The good news, according to Dr. Hawkins, is that many new drugs have recently become available for treating T2D, some of which boost insulin secretion from the pancreas—raising the possibility of finding safe and effective ways of treating the condition.

“Diabetes has become a true global pandemic,” Dr. Hawkins noted. “One in 10 adults worldwide has the disease, and three-quarters of them—some 400 million people—live in low- and middle-income countries,” she said. “In those countries where it’s been studied, the prevalence of malnutrition-related diabetes among people with diabetes is about 20%, meaning that about 80 million people may be affected worldwide. For comparison, an estimated 38 million people are now living with HIV/AIDS. So we clearly need to learn a lot more about malnutrition-related diabetes and how best to treat it.”
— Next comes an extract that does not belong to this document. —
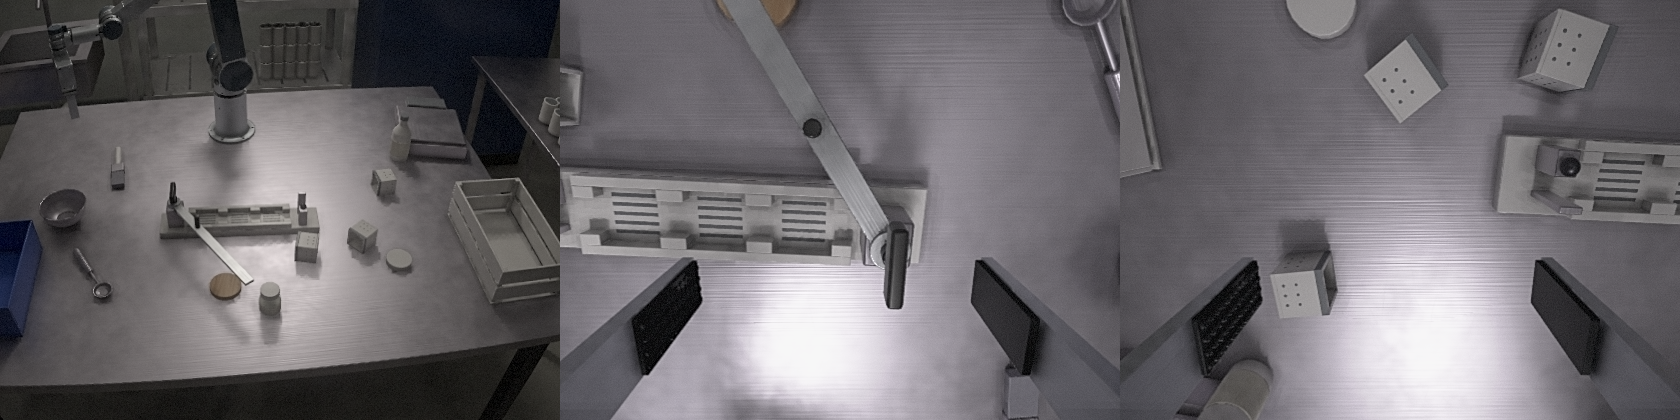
Reference: “An Atypical Form of Diabetes Among Individuals With Low BMI” by Eric Lontchi-Yimagou, Riddhi Dasgupta, Shajith Anoop, Sylvia Kehlenbrink, Sudha Koppaka, Akankasha Goyal, Padmanaban Venkatesan, Roshan Livingstone, Kenny Ye, Aaron Chapla, Michelle Carey, Arun Jose, Grace Rebekah, Anneka Wickramanayake, Mini Joseph, Priyanka Mathias, Anjali Manavalan, Mathews Edatharayil Kurian, Mercy Inbakumari, Flory Christina, Daniel Stein, Nihal Thomas and Meredith Hawkins, 27 May 2022, Diabetes Care.
DOI: 10.2337/dc21-1957

3 Comments on "Researchers Identify a Baffling New Type of Diabetes That Affects Millions"

  1. John Campbell | July 30, 2022 at 5:35 pm | Reply

    Then there’s the other, less mentioned cause of diabetes… the type that is caused by steroid-based medications that doctors seem to be at a complete loss to diagnose, even when their patients tell them, and the medical records show that they are taking such medications for chronic health conditions like asthma.
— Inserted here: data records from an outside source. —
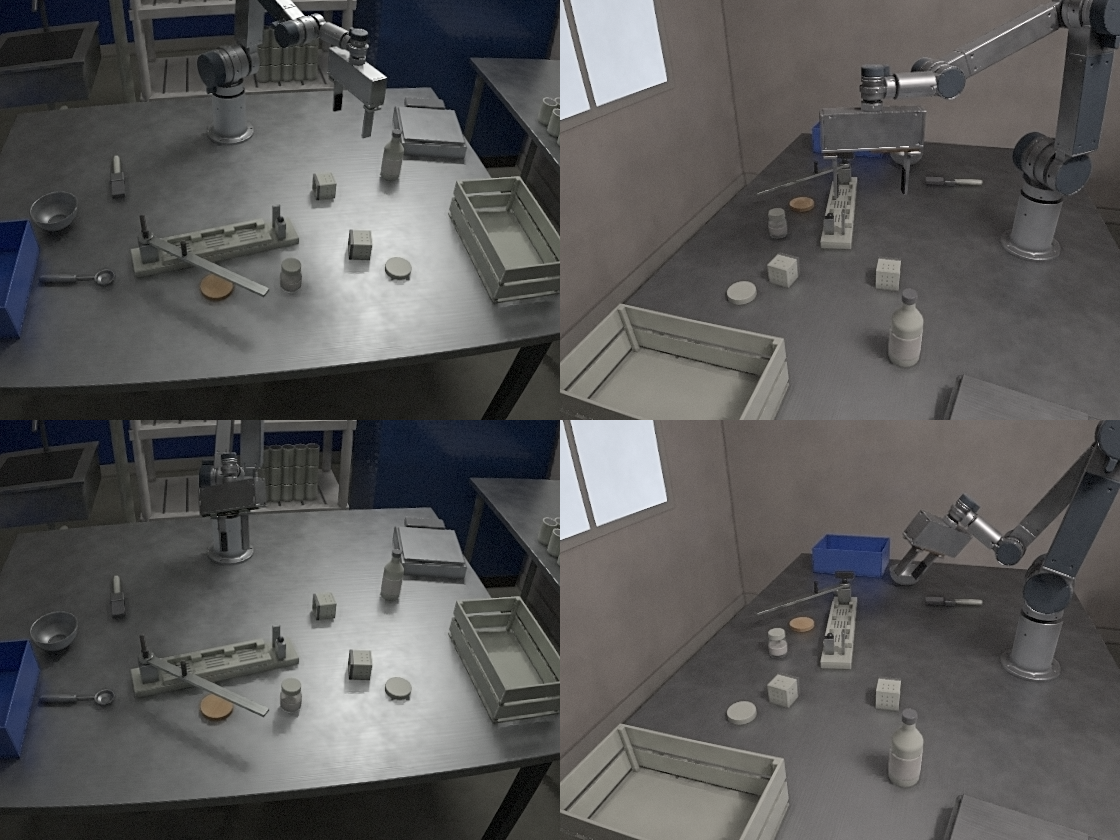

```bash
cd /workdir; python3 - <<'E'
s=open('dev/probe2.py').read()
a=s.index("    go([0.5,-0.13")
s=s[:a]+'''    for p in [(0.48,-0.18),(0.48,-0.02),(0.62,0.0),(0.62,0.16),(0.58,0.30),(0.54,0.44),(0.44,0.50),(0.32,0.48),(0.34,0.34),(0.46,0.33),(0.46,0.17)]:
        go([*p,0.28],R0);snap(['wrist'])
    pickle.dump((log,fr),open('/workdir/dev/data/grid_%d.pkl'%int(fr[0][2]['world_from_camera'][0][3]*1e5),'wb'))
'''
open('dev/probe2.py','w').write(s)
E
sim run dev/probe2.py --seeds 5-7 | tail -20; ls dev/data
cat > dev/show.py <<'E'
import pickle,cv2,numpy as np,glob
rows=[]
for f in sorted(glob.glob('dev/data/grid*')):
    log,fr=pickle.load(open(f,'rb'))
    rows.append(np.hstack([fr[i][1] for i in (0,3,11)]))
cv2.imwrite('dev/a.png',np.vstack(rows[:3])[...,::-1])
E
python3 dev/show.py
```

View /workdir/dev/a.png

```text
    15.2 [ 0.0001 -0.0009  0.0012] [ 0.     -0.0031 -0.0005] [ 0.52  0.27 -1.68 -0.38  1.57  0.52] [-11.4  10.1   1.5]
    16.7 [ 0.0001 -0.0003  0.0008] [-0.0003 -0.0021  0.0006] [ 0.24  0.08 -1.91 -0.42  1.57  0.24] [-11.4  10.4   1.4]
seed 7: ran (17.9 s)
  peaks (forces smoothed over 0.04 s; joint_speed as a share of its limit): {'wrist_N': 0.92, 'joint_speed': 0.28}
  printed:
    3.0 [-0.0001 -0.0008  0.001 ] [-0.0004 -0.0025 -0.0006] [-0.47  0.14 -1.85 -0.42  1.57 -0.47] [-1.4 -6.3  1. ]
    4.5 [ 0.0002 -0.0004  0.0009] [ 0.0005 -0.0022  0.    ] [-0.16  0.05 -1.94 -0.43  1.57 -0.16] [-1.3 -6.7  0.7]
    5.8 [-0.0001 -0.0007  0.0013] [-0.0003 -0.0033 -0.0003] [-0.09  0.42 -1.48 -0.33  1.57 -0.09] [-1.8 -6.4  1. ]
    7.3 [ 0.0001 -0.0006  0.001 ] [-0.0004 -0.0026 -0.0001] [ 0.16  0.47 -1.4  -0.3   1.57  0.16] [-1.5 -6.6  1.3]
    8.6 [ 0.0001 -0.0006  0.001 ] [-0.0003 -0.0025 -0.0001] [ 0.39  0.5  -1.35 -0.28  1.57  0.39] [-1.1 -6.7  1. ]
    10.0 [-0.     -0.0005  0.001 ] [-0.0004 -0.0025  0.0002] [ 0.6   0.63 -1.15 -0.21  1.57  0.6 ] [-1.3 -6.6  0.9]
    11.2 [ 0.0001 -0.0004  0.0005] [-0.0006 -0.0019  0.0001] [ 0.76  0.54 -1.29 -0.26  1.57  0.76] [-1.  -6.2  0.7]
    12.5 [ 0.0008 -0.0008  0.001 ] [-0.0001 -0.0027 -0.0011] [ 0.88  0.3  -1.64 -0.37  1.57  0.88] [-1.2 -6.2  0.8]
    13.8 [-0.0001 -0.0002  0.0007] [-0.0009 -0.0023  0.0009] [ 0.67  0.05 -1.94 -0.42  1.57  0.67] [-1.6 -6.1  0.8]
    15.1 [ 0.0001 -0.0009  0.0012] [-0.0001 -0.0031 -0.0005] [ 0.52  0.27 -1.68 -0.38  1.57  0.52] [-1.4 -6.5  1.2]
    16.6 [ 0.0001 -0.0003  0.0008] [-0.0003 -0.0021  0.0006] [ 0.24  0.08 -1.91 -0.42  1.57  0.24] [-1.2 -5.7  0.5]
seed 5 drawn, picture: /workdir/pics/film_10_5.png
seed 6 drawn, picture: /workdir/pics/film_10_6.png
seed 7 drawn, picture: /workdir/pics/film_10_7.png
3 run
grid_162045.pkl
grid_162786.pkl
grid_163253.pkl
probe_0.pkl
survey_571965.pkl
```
    This is an entirely preventable type of diabetes that is accompanied by a long list of other nasty side effects and our GPS seem to be utterly incapable (or willfully neglectful) in preventing it.

    • Theym won’t accept that their own existence is real unless their was a peer-reviewed study.
      All professionals (not just physicians) think too much and experience too little.

  2. This is interesting. I wonder if the body is shutting down the pancreas in an ill-fated attempt to preserve calories, in the setting of near starvation. While it’s good that the new diabetes medications might be an effective treatment, I don’t know if it will matter in impoverished regions where access to those medications would be limited, at best. Wouldn’t the better approach be to address the cause – malnutrition – to prevent the disease, rather than focusing on managing it, after the fact? New medications are prohibitively expensive. Perhaps, we should study the effects on health of providing food to impoverished people.